The Truth will set you free! (somewhere in John)
You are only as sick as your secrets - Rich Warren, 4O Days of Purpose p 23(?)



Winter 2004 - Spiritual Mongrel

    Why didn't I think of that! sez I, when the editor of an Oregon based newsletter referred to herself as a "spiritual mongrel".  Although... uhh...hardly fond of dogs, if I wuz one, I'd surely be a mongrel.  Likewise I'm a mixed breed of spiritual traditions.
    Most days I stir yoga, christianity, taoism and buddhism together as a matter of course.  Perhaps an LDS friend phones.
    This morning I sat with a brown skinned, boozy fellow from a shelter, and perhaps his girlfriend, listening to the message of Jesus as the only way to the father.  When no one came forward to publicly declare Jesus their savior, the pastor realized early service has been there, done that, or ain't gonna.  24 hours before early in the morning I'd sat still and walked with buddhist students.  This was followed by a dharma talk by Larry Ward, who's both christian minister (30 years) and buddhist student of Ven. Thict Nhat Hahn since 1991.  [ed. "In 2001, he received Dharma Lamp Transmission from Thich Nhat Hanh in Plum Village, France".]  His message on the satisfied heart was world class.  Opening evening Peggy Rowe read a poem that filled my eyes, though I didn't "understand".
 

I WILL SAY I WANT IT ALL

If you ask how much do I want,
I'll tell you that I want it all.
This morning, you and I
and all men
are flowing into the marvelous stream
of oneness.

Small pieces of imagination as we are,
we have come a long way to find ourselves
and for ourselves, in the dark, the illusion of emancipation.

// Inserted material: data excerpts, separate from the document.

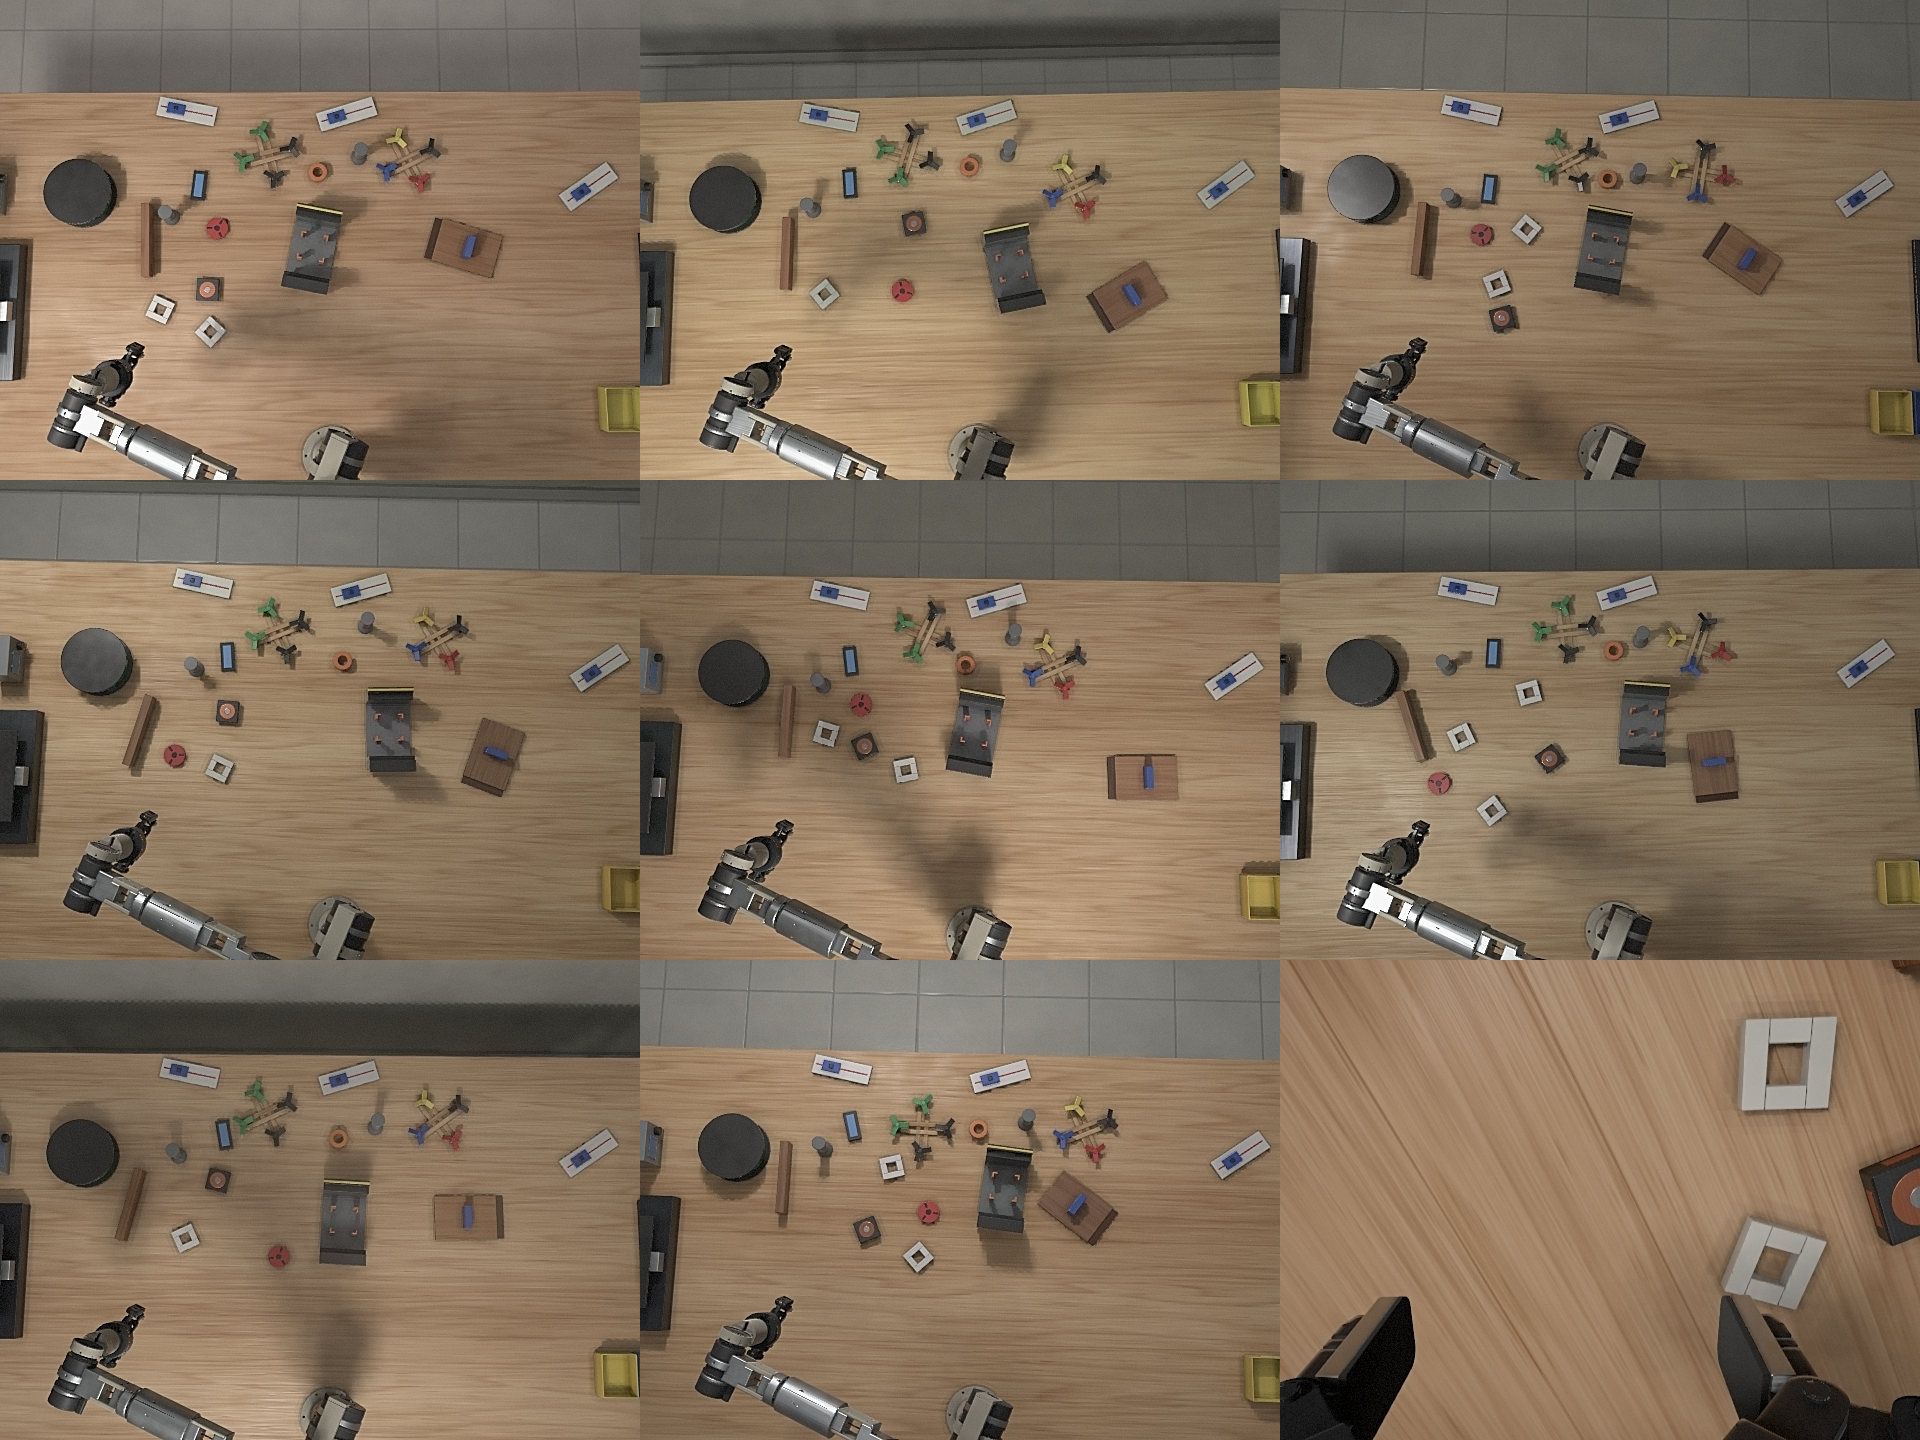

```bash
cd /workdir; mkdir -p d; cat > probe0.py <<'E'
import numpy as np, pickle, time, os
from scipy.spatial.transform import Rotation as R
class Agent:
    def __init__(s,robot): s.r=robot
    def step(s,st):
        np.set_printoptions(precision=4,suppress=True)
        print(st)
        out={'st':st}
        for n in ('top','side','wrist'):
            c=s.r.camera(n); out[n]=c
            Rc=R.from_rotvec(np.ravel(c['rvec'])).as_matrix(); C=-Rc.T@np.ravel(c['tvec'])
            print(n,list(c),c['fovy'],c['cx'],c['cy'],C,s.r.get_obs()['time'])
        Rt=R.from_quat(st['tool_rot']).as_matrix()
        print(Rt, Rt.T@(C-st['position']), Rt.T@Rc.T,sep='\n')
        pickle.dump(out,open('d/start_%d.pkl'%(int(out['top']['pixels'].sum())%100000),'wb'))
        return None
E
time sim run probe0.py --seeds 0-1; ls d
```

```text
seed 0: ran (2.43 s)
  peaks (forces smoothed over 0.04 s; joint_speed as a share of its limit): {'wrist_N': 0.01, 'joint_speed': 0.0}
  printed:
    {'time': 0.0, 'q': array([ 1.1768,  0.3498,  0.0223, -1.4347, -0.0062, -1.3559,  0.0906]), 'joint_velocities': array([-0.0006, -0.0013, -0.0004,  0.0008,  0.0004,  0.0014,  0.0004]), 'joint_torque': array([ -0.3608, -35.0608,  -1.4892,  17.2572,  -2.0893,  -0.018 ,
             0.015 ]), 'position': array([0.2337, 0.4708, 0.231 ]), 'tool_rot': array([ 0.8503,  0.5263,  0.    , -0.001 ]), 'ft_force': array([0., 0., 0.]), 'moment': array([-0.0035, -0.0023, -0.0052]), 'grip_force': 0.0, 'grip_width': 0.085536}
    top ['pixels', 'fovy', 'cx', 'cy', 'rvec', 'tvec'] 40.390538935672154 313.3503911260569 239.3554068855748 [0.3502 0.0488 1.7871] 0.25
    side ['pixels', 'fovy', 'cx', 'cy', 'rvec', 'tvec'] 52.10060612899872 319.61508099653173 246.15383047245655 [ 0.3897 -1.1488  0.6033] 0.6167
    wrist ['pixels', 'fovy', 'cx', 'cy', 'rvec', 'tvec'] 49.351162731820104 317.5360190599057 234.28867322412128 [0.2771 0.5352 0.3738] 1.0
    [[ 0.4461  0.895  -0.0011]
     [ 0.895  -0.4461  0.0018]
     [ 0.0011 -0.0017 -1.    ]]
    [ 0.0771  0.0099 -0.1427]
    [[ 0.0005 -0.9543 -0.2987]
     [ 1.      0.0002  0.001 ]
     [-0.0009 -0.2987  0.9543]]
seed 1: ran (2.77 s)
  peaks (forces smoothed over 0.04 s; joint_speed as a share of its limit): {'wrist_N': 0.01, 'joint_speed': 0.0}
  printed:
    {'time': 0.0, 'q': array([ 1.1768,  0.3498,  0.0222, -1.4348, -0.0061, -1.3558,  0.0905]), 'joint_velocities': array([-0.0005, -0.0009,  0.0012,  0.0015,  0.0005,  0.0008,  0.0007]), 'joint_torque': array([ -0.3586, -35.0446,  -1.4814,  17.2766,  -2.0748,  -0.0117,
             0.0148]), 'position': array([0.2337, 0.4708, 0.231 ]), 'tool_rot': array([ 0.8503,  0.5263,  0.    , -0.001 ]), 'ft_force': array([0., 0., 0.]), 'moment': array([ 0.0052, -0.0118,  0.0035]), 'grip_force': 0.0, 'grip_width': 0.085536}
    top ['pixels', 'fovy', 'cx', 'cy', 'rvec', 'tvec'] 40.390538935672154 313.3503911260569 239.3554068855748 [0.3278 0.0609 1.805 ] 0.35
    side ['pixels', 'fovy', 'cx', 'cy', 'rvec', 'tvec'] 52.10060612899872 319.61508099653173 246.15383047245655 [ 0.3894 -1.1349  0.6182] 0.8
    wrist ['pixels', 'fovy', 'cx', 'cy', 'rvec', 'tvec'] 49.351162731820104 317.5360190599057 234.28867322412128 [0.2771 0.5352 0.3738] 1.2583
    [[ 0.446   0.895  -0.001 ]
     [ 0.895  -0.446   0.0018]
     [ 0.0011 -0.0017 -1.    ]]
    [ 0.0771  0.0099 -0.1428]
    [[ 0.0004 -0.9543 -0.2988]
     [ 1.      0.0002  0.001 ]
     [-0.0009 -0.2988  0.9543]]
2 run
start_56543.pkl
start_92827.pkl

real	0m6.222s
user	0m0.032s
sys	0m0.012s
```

This morning, my brother is back from his long adventure.
He kneels before the altar,
his eyes full of tears.
His soul is longing for a shore to set anchor at
(a yearning I once had).
Let him kneel there and weep.
Let him cry his heart out.
Let him have his refuge there for a thousand years,
enough to dry all his tears.

One night, I will come
and set fire to his shelter, the small cottage on the hill.
My fire will destroy everything
and remove his only life raft after a shipwreck.

In the utmost anguish of his soul,
the shell will break.
The light of the burning hut will witness
his glorious deliverance.
I will wait for him
beside the burning cottage.
Tears will run down my cheeks.
I will be there to contemplate his new being.
And as I hold his hands in mind
and ask him how much he wants,
he will smile and say that he wants it all—just as I did.

--Thich Nhat Hahn, 1954.  About hiding after suffering, yet the need to have the hiding place burned.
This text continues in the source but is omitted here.